Раздалось осторожное, нерешительное вначале ворчанье, потом я услышал завывание за переборкой и плотный, мощный гул. Моторы! Но они вдруг смолкли, и на этот раз тишина показалась мне мертвой.
А я, пожалуй, кривлю душой…
Равнодушно отсвечивали стекла приборов.
Надоело. И эти стекла, и черная панель передатчика, и кресло, и стены радиорубки-колодца — смертельно мне все это надоело! И сиди вот в колодце, на дне, один.
Опять заработали моторы. Уверенно, на полную мощность. Корабль вздрогнул… Идем! Накренился, выпрямился… Да, идем.
Кто-то спускается по трапу.
Я обернулся, поднял голову. Это был техник-лейтенант с двести двадцатого. Потом я увидел ватные брюки, телогрейку и лицо пленного.
Последним спустился командир. И в свою каюту он вошел последним, глянув на меня от двери. Я прикусил губу, когда увидел его глаза и резкую складку у рта.
— Нас не вызывали?
— Нет, товарищ командир.
Он еще помедлил.
— Как этот немец напал на вас?
— Не на меня, товарищ командир!
— Но я видел…
— Нет! — Я вскочил. — На боцмана, понимаете? На боцмана!
ГЛАВА ВОСЬМАЯ
— Ты встанешь или нет? — спросил Гошин.
И опять стал трясти меня за плечо.
— Сейчас…
Я соскользнул с койки на рундук, нагнулся. Где-то здесь, под столом, должны были быть сапоги. Нашел. Поднял голову.
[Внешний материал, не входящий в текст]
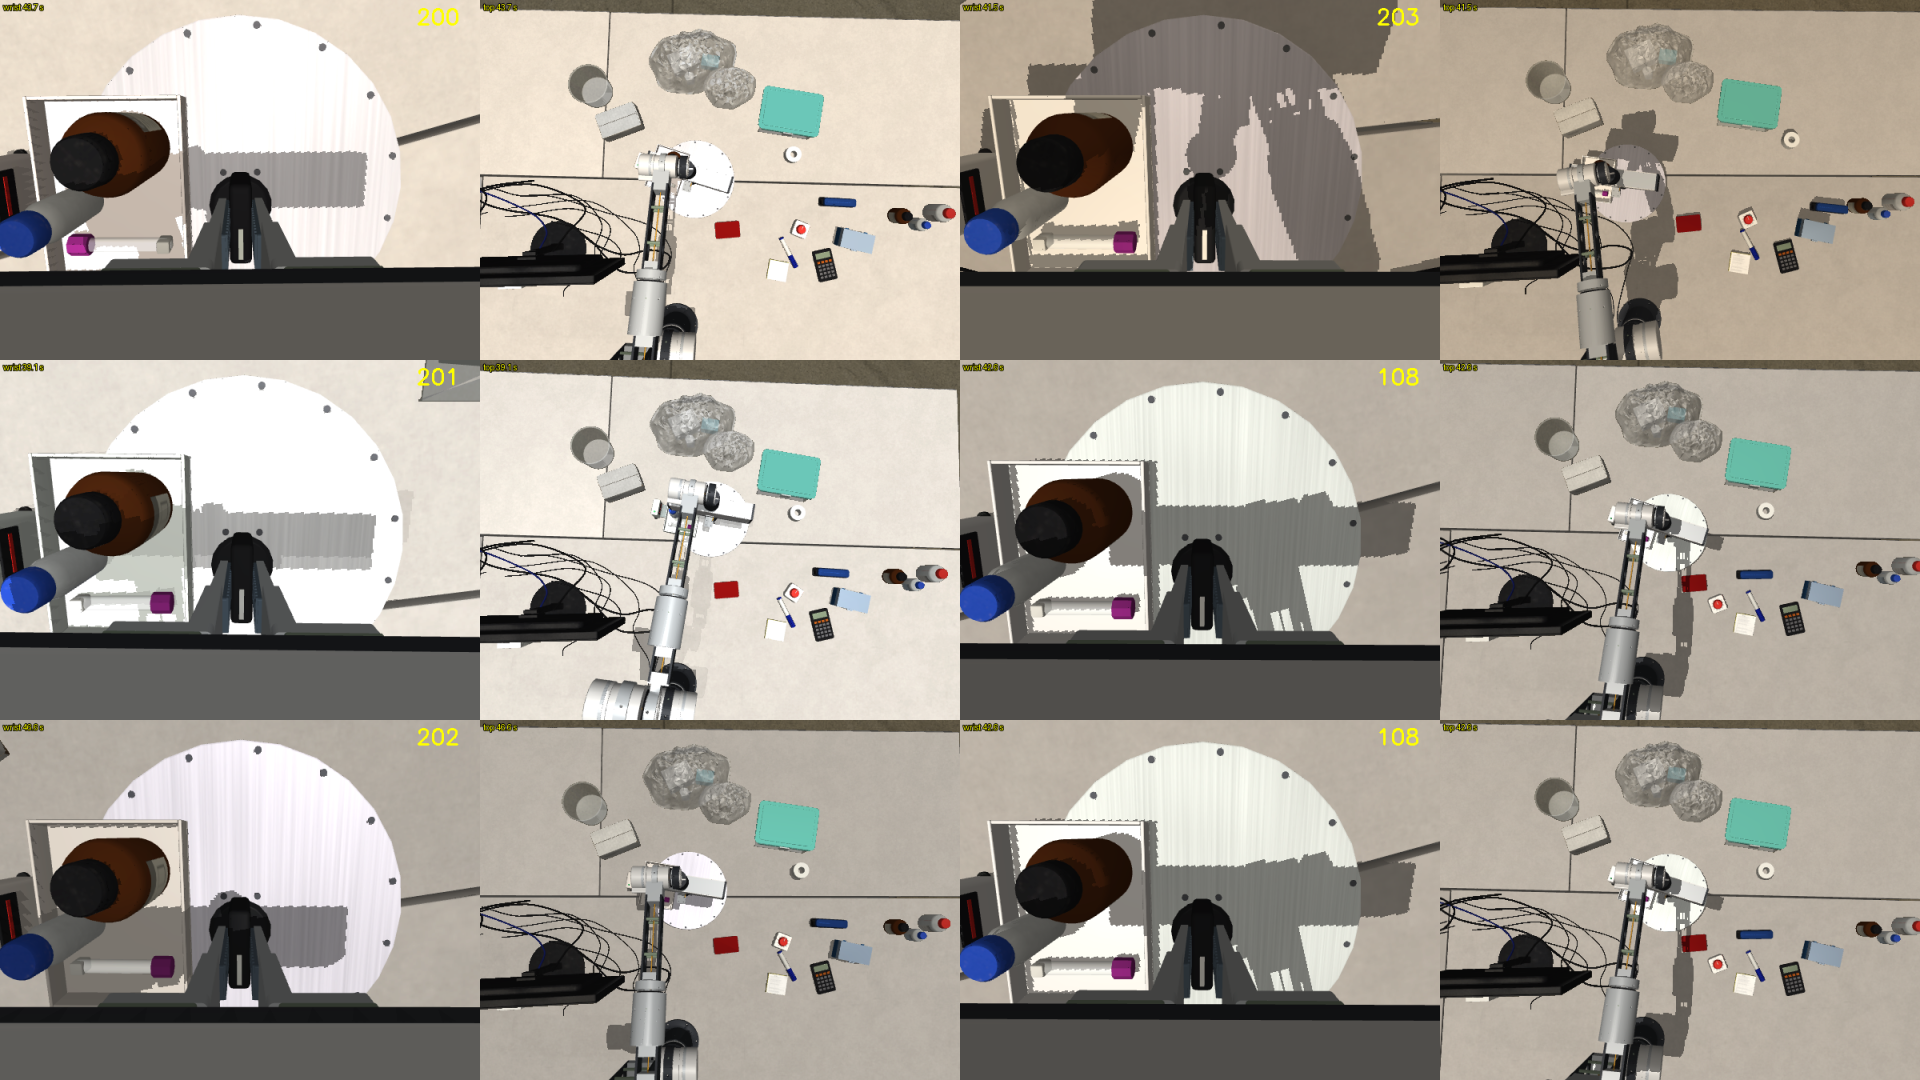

Напротив сидел немец, глотал гречневую кашу.
— Чего он все в нашем сидит?
— Сохнет его-то, — сказал боцман.
Я потер ладонями лицо. Не выспался. С часу до утра на вахте, утром вся эта заваруха, потом Федора подменял. Часа три удалось поспать. Мало…
Я долго фыркал под краном.
— Скоро? — спросил Андрей. — Побриться надо.
— Брейся…
Вытираясь, опять посмотрел на пленного. Не старый. Лет двадцать. И лицо человеческое… Трудно понять. Невозможно! С одного «Либерти» даже команду сиять не успели — все ко дну пошли. А этот? — может, он и торпедировал! — сидит в сухом, кашу жрет. Откачали…
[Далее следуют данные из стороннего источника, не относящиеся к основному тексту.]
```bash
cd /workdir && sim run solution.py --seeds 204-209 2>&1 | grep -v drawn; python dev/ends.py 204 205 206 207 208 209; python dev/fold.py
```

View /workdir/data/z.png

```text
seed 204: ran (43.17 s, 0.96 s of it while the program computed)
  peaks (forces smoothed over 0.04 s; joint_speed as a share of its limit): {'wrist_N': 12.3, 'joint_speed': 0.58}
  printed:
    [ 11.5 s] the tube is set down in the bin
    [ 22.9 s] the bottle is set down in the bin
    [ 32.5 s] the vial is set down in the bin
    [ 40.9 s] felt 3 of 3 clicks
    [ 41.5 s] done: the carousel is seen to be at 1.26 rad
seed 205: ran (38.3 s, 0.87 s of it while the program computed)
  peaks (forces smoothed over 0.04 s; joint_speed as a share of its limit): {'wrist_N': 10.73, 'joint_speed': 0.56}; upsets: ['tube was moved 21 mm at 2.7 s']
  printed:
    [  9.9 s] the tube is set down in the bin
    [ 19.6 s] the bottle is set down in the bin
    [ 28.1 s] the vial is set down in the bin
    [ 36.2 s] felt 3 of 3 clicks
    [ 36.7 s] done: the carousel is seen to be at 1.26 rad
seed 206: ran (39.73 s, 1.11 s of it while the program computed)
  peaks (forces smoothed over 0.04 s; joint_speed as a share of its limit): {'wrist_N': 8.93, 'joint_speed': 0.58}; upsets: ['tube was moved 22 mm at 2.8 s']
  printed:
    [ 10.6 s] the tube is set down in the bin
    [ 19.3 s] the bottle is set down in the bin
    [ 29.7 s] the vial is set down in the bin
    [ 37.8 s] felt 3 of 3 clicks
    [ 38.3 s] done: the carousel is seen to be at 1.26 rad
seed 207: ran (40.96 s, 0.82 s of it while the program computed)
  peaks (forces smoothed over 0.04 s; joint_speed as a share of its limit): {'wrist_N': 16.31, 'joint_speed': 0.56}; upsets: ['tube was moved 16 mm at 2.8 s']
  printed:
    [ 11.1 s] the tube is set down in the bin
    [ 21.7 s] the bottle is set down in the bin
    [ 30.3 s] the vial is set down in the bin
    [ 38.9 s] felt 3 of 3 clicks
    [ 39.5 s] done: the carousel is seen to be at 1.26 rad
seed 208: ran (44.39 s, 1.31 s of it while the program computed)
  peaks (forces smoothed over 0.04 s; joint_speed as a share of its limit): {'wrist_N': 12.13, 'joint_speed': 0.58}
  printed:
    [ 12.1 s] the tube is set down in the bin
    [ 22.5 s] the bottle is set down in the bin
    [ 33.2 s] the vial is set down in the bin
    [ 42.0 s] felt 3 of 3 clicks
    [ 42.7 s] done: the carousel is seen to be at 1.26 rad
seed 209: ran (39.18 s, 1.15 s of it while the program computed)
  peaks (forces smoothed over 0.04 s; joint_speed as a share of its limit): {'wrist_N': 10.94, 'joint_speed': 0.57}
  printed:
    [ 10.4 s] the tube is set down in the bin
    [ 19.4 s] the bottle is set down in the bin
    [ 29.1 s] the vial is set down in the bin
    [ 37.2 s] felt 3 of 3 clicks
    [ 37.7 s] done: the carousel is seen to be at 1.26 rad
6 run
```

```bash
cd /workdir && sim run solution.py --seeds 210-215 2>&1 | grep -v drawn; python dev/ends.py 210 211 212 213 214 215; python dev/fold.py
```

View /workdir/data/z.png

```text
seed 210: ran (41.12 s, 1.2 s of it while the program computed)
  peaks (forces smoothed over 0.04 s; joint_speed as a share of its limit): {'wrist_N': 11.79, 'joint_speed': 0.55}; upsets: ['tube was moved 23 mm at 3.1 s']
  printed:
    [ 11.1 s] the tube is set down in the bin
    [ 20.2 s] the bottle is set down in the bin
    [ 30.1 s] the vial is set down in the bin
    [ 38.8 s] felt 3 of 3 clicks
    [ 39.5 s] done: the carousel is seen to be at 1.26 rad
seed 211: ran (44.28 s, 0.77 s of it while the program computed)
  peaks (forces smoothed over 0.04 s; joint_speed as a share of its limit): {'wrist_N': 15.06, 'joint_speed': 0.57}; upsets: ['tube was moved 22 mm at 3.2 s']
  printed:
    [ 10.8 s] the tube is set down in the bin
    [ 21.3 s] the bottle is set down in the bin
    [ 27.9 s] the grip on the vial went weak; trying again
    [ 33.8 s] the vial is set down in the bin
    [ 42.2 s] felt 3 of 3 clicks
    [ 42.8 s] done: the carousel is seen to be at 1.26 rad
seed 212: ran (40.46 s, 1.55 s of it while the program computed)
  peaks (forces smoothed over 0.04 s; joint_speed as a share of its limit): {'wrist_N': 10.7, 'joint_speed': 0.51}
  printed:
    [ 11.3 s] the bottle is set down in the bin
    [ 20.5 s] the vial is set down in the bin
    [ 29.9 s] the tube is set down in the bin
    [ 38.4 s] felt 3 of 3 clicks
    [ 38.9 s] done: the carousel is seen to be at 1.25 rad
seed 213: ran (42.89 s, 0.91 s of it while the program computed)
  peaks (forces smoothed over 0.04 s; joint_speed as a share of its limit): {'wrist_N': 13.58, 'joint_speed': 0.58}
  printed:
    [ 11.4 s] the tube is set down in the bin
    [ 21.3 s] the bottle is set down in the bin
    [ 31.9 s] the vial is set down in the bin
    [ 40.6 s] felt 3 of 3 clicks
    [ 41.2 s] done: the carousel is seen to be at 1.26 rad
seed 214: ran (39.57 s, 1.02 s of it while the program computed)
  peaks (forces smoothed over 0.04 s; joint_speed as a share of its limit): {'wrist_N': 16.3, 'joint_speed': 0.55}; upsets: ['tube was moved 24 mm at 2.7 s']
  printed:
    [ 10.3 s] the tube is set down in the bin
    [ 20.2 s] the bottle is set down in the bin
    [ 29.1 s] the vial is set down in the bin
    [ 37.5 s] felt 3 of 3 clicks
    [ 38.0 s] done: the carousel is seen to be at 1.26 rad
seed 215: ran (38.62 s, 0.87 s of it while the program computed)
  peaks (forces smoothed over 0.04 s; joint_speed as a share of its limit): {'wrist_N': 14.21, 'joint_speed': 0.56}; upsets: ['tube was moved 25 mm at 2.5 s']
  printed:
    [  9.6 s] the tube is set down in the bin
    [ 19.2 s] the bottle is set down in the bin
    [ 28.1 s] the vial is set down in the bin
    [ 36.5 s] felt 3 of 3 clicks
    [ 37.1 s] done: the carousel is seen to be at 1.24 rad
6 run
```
Гошин поставил на стол миску с гречкой.
— Ешь.
— Я на камбуз пойду.
— Ешь, — сказал боцман.
— Это вы мне или ему? — кивнул я на пленного.
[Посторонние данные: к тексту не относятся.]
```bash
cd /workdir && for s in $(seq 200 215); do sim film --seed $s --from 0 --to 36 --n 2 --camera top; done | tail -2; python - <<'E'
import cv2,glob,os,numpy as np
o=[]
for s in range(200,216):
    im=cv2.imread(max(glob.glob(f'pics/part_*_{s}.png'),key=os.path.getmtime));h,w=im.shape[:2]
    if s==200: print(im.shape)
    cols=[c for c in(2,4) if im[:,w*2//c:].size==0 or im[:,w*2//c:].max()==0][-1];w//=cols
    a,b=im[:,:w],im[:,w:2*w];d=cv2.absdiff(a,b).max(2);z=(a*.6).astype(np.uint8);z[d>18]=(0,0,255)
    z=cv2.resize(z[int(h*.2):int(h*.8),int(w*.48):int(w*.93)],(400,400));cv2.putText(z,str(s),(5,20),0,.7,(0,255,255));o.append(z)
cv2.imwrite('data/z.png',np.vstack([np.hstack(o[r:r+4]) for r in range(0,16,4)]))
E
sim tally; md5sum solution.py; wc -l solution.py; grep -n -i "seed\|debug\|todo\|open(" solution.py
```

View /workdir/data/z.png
Пустошный что-то прилаживал между люком и крайней к выходу койкой. Андрей брился перед умывальником.
Гошин ушел на камбуз и плотно притворил за собой дверь.
Так… Я опять посмотрел на боцмана, понял, что он там прилаживает. А, подвесная… Она выход будет загораживать! А если тревога?
— Ешь, — сказал боцман очень мягко, дружелюбно, а смотрел — вот-вот ударит. — Сиди и ешь, во время еды не разговаривают, когда я ем, я глух и нем, не то всю морду тебе намылю, чтобы не позорился-то, — ласково окал он. И косился на пленного.